Feeling suicidal can feel really isolating. So knowing there are people out there online, who have gone through and are going through the same things makes me feel so much braver. 

It has been amazing to find a community of like-minded people online who I can look to for solidarity, support and wisdom. I was especially never prepared that this community would go beyond just being interested in my mental health and my diagnoses.

They tune in for updates about my cat, my rants about the post office and even watch movies with me online. They have supported me through friendship breakdowns, shown me solidarity during major disclosures and laughed with me over silly memes.  

I love how the online space makes accessing peer support so accessible! You can be anywhere in the country, on your lunch break or out and about and you can reach out and be heard. Online peer support has allowed me to find my people. 

Online peer support has also taught me many things. Honestly, I have learned more useful information about my diagnoses from people I chat to online than any professionals.  

For example, I attended dialectical behaviour therapy (DBT) online last year. And whist the facilitators were fantastic, what really helped keep the key learnings in my head was talking to my peers in the group and in my online community. 

DBT is all about practice and developing new ways of relating to the world. Each time I talked to one of my online peers about DBT I added another tool to my kit to keep me safe when feeling highly distressed or suicidal.  

This is not to say that peer support is better than or should replace professional support, but it is a great way of learning practical things you can incorporate in your daily life and for crisis situations.  

This is part of what interested me in becoming a Peer Support Worker at SANE. I was aware of all the amazing ways people can come together online and the valuable things that can be learned. I wanted to be a part of providing a safe and supportive space for people to do this. 

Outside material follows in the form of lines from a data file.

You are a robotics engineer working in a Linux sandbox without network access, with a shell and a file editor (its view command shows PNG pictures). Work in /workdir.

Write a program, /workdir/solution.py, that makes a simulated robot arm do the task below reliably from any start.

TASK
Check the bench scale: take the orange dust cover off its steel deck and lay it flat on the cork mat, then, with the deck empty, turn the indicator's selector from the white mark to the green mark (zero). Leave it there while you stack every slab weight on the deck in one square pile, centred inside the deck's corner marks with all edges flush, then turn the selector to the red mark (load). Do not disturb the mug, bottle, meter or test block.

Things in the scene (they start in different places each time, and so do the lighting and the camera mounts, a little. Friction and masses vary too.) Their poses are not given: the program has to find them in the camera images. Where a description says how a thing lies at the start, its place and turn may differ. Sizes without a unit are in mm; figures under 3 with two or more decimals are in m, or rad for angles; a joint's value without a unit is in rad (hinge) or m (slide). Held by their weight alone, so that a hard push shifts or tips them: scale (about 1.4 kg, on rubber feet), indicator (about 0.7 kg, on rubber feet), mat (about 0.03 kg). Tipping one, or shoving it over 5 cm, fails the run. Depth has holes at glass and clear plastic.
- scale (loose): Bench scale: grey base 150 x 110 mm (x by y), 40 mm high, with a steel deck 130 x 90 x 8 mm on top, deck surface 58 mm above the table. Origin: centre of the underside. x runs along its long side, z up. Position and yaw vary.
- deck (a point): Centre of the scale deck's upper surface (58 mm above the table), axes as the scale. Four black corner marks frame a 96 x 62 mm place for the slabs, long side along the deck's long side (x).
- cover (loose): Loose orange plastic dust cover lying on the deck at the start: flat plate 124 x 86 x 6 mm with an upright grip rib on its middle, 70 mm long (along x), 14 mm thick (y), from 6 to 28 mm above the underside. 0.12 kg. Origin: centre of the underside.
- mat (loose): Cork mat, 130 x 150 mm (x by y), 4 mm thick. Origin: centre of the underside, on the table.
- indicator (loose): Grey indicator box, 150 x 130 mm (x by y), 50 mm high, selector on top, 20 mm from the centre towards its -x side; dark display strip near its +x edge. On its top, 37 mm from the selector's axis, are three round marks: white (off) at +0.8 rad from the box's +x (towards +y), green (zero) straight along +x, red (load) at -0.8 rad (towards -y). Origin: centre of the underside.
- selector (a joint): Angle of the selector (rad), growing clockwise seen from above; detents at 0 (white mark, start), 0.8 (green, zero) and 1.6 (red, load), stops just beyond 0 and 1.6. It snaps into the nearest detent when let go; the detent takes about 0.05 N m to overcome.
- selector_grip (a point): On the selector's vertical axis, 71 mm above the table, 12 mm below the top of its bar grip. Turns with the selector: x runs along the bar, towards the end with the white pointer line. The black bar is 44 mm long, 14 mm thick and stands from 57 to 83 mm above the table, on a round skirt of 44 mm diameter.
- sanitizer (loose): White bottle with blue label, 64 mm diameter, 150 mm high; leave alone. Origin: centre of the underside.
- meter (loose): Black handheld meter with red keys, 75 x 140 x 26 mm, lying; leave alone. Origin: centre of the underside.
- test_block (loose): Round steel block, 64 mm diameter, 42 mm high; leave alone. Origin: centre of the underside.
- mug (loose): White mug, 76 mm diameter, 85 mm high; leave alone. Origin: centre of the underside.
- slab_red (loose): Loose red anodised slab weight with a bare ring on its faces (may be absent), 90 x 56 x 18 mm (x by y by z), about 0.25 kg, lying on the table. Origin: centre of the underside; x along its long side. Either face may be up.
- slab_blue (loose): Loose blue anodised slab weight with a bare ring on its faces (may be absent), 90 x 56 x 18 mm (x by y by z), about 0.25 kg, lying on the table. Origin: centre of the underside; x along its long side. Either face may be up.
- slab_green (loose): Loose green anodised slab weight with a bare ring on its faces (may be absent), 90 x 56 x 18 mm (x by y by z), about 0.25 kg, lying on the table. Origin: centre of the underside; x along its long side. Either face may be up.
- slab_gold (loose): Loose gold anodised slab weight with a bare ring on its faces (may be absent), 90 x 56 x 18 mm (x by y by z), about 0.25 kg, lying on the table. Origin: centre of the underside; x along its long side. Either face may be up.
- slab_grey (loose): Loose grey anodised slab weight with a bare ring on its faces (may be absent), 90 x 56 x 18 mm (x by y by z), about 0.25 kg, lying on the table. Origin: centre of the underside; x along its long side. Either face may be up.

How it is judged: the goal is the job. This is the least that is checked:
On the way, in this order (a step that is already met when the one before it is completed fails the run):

As much as I have benefitted from online communities, they aren’t always safe and can make things worse sometimes.

Sometimes I can find myself extremely triggered by what others post, or comparing myself to others and putting myself down as if I don’t have it ‘that bad’, or that recovery is beyond me.  
 
This is one reason I am such a fan of the online peer Forum that SANE offers. Posts going up on the Forums are checked for their safety, which means they are less likely to be triggering or give unsolicited advice, which are some of the risks of other online communities. 

Something else I love about SANE’s peer Forum is that it is peer moderated, meaning Peer Support Workers (like me) are in the background in case people need extra support. So members know that when someone would benefit from a professional checking in, it is not their responsibility - we will step in to help.  

Hope is a fragile and precious thing. And for me it has often been the kindness and strength of strangers from all over the world that has given me hope when I thought hope was lost.

And now, it is my absolute privilege to be able to pay this forward as a Peer Support Worker at SANE. To support to others in the way others inspired me is a dream come true. 

As a SANE Peer Support Worker, I have seen how my story and the stories of others can create hope.

When I share my story of recovery – and not the glossy recovery you hear about all the time in the media, but the messy one that takes lots of work every day – I see how it makes people feel less isolated and more confident about their future.  

As far as I’ve seen, peer support, whether it’s a blogging community or a moderated forum, provides hope every day to people going through mental health issues or struggling with suicidal thoughts and actions. 

I would not be here today without the peer support I have received at my lowest points. But it’s still my community during my highest points too. Having peers to share with in my highs, lows and everything in between makes my life, on the whole, far more meaningful.  
 
I am so glad to have found my online community and to now be part of the SANE peer community through my role as a Peer Support Worker.

Online Peer Support at SANE is anonymous so you can be you and find your people! Hope to chat sometime soon!